Comments on modern life also sparkle lightly around Ten Crowns' golden edges. Featuring a chorus written by Sisely Treasure of the band Shiny Toy Guns, ‘Put Your Empathy On Ice’ sharply satirises today’s overwhelming online world (“No-one can make up their minds / Because their minds are made up for them”).
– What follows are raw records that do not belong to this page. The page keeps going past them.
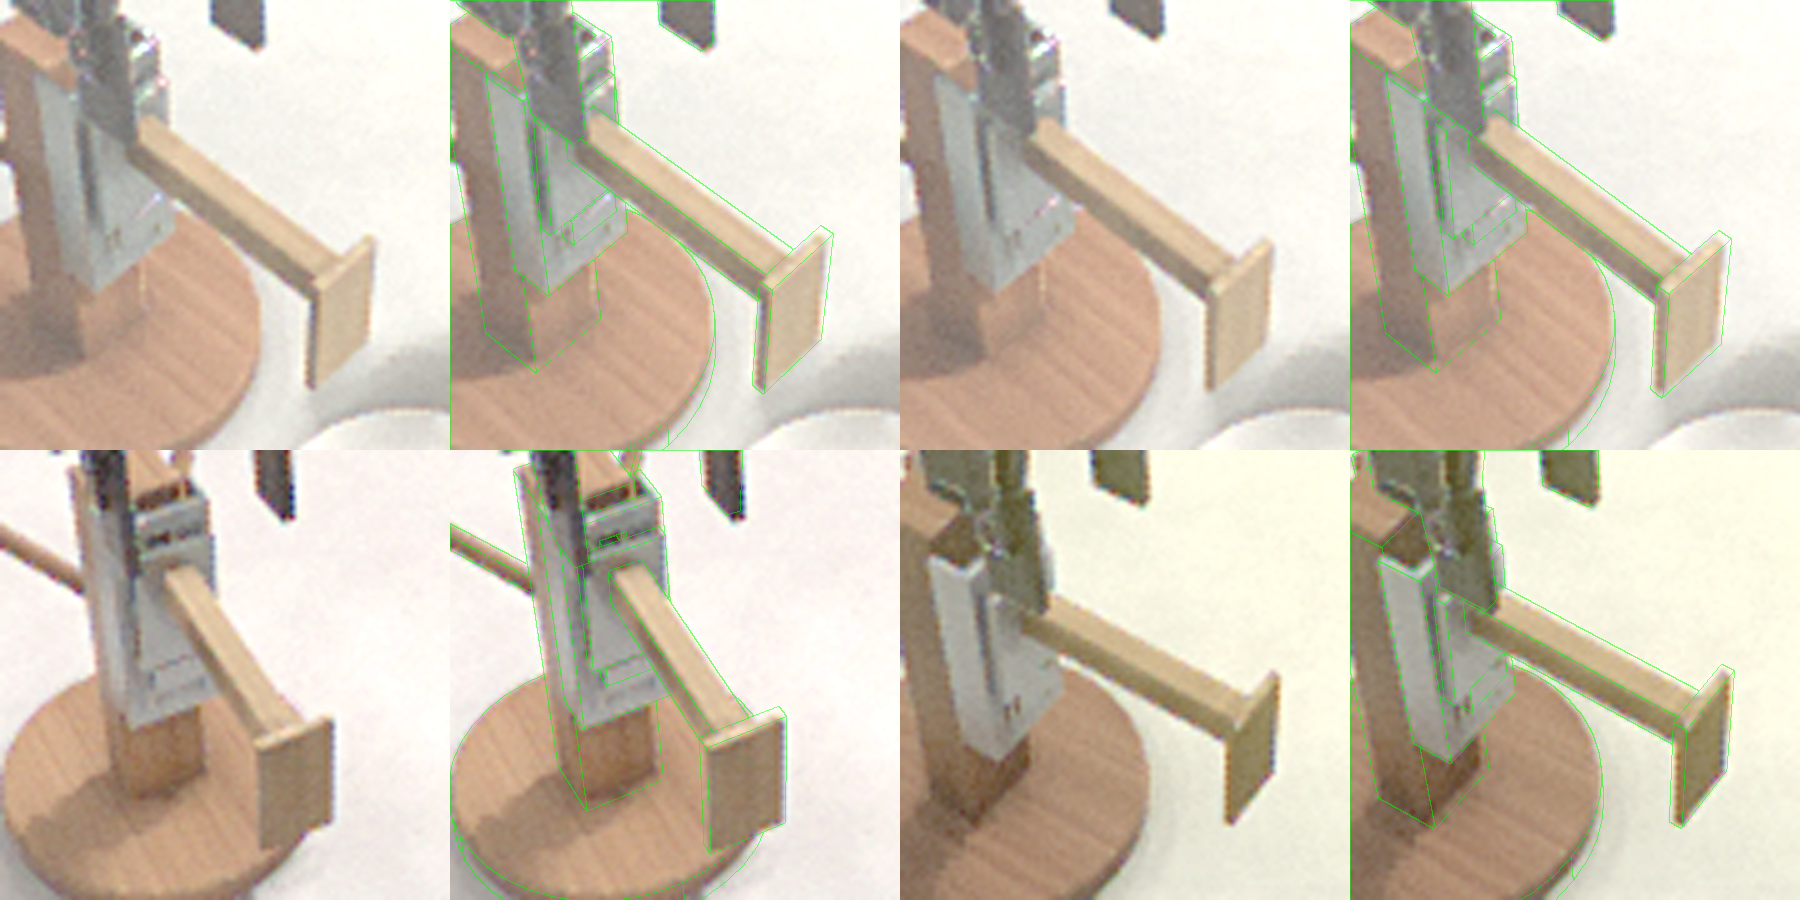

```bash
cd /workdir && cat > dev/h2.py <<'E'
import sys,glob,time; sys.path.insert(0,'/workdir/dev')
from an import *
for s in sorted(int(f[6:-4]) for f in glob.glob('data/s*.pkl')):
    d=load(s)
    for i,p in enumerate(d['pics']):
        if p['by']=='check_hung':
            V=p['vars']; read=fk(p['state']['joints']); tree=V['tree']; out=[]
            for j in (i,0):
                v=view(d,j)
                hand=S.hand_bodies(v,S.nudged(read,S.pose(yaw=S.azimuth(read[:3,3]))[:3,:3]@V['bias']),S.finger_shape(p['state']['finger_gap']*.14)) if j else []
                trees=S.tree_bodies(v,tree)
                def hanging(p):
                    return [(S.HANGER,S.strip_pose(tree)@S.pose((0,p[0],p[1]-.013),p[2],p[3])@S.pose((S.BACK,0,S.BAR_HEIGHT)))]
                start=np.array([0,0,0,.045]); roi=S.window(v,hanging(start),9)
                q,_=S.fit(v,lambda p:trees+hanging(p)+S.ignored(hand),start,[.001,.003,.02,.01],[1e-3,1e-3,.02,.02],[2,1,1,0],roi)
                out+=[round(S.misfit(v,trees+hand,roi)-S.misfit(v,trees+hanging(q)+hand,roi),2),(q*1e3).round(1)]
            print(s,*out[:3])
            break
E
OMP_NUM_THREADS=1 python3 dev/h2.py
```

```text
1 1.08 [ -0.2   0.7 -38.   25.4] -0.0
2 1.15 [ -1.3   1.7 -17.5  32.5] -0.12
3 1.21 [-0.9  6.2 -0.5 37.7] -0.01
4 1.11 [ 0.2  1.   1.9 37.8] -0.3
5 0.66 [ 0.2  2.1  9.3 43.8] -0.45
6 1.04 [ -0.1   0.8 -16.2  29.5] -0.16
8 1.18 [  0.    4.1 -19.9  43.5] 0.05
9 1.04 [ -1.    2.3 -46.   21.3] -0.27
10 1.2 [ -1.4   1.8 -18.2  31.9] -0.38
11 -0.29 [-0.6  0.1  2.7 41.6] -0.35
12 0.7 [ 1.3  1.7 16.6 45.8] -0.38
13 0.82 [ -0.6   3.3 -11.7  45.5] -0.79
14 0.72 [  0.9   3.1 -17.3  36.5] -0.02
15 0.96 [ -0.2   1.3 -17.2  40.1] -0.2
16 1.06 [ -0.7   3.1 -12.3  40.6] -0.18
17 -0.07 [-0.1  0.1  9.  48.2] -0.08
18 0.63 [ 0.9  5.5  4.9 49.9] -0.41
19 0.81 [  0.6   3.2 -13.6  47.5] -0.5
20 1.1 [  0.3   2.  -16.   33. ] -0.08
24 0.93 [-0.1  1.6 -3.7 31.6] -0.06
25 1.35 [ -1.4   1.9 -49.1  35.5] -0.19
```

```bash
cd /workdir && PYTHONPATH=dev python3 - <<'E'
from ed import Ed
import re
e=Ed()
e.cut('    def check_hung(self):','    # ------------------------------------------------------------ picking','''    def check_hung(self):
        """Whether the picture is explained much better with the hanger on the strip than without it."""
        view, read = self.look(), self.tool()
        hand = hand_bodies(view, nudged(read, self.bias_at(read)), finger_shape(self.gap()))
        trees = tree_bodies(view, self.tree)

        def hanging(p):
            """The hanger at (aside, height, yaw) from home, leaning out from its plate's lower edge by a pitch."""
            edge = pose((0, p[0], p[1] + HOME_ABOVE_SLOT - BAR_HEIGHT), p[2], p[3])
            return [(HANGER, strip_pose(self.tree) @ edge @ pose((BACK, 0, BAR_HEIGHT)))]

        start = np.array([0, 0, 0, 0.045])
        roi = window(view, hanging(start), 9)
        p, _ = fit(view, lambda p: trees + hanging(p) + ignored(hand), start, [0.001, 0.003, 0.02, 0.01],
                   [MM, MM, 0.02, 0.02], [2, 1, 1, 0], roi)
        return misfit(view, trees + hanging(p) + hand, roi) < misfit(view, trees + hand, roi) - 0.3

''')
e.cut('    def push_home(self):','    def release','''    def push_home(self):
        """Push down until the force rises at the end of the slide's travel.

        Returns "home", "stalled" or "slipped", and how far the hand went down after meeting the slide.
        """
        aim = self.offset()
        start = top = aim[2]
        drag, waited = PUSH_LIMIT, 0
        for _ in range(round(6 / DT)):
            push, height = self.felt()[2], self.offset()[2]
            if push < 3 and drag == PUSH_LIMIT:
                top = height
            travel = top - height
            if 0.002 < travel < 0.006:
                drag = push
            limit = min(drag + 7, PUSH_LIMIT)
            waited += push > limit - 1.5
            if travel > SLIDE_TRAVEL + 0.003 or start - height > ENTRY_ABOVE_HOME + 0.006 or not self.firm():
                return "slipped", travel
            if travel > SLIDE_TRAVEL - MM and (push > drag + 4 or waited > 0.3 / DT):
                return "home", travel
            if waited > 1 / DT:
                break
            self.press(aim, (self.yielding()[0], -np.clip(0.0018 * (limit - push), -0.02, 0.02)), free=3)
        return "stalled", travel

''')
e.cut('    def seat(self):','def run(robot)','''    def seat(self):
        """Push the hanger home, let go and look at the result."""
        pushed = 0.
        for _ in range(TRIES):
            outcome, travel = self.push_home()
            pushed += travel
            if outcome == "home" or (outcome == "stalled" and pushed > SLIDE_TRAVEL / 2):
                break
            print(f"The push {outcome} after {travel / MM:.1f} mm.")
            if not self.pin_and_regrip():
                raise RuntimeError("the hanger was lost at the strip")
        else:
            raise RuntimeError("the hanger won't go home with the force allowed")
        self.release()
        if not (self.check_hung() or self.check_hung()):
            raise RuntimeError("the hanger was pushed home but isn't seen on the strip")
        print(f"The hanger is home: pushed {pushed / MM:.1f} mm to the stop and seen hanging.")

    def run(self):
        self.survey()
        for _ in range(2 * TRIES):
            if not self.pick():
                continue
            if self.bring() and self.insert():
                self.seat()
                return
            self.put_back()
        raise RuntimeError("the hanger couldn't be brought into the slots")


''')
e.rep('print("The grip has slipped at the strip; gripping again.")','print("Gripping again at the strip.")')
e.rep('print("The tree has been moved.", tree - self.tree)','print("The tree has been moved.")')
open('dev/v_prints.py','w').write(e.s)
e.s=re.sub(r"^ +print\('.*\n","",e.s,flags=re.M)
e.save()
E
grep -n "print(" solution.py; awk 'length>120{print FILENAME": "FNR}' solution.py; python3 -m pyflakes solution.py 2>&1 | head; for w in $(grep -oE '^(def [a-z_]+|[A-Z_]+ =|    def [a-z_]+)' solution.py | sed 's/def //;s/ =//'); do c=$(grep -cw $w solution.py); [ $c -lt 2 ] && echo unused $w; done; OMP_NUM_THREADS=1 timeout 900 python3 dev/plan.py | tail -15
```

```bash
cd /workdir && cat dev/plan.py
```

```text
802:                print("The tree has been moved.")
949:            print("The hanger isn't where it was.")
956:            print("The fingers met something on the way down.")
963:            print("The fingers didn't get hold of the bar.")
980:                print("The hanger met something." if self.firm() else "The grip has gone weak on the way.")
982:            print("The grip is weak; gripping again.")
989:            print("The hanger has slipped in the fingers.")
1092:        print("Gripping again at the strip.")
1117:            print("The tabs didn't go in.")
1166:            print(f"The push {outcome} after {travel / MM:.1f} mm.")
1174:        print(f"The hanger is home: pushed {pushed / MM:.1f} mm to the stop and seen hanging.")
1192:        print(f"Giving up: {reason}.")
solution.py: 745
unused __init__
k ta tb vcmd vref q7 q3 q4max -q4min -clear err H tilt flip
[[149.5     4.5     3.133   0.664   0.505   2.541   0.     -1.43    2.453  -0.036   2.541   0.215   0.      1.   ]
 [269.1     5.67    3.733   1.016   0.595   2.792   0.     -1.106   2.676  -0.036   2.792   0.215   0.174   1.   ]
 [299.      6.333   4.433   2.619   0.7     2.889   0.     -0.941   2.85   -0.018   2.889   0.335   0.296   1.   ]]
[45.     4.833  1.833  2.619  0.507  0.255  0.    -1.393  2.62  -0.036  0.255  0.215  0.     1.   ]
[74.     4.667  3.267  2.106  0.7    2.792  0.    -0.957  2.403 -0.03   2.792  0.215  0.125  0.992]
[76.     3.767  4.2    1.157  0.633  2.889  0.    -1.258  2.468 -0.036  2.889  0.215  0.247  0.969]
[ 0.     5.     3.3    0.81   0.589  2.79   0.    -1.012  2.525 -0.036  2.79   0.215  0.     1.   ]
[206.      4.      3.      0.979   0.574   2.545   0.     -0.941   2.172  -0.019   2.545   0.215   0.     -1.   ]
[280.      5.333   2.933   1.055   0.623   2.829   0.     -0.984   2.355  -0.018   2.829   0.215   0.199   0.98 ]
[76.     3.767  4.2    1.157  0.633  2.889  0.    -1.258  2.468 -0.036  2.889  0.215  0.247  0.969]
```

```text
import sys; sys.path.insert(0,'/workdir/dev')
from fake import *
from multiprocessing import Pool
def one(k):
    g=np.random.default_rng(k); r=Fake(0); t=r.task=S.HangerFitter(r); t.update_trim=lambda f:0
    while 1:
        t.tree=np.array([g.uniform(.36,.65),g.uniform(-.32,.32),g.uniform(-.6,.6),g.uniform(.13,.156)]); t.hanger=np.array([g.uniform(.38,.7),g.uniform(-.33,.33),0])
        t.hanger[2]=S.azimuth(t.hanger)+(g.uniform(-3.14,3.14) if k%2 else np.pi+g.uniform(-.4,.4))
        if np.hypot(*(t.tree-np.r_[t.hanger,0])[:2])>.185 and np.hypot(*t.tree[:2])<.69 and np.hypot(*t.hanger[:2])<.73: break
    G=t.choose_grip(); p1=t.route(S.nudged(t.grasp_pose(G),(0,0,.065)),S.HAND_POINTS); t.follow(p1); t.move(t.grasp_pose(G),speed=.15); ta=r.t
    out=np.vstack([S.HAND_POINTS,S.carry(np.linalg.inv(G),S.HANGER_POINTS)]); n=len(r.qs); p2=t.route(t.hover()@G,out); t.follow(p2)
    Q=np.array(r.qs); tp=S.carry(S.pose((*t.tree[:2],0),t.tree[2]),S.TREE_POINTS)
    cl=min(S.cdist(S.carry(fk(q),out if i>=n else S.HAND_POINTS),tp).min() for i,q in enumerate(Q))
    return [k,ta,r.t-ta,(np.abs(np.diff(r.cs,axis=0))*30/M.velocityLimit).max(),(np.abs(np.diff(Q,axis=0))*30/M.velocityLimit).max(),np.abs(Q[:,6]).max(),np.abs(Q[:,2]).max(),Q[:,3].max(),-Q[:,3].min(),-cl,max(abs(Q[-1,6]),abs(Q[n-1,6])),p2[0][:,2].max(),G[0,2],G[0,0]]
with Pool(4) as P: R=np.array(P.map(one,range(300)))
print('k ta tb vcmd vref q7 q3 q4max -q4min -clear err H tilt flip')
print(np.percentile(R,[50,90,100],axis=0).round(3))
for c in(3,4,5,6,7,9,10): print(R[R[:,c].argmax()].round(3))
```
The stunning ‘Dawn Of Heaven’s Gate’ begins differently, with a dream: “If there’s anything I could do for you / Absolutely anything / I would get down on my knees / And pray to the highest power / It wouldn’t be just any power / It would be the power to believe / That we could change everything.”
"That song's partly about this idea of wondering why in the hell we can't all get on,” Andy explains. “The whole album is like asking for salvation, really, in a world where everybody ultimately wants to be loved.” Ten Crowns concludes with a very moving moment, a song that Andy thinks might partly inspired by his mum, called ‘Thank You’. It's about seeing the light as the end of life approaches, directed to “all the people and friends / that came along for the ride / I thank you truly”. As euphoric funeral songs go, it’s hard to think of any better.
Ten Crowns marks a properly majestic moment in Andy Bell’s forty-year career. His joy about what that holds, and where it can go, clearly excites him. “It’s my third sort of solo record [following 2005’s Electric Blue and 2010’s Non-Stop] and in Erasure, our third album was our most successful out of all that we’ve done, so maybe I’m taking that spirit with me!"
Travelling into new dimensions and possibilities with gospel in the heart and dancing in the soul clearly suits him. Ten Crowns is Andy Bell imperial, gleaming, ready for his coronation.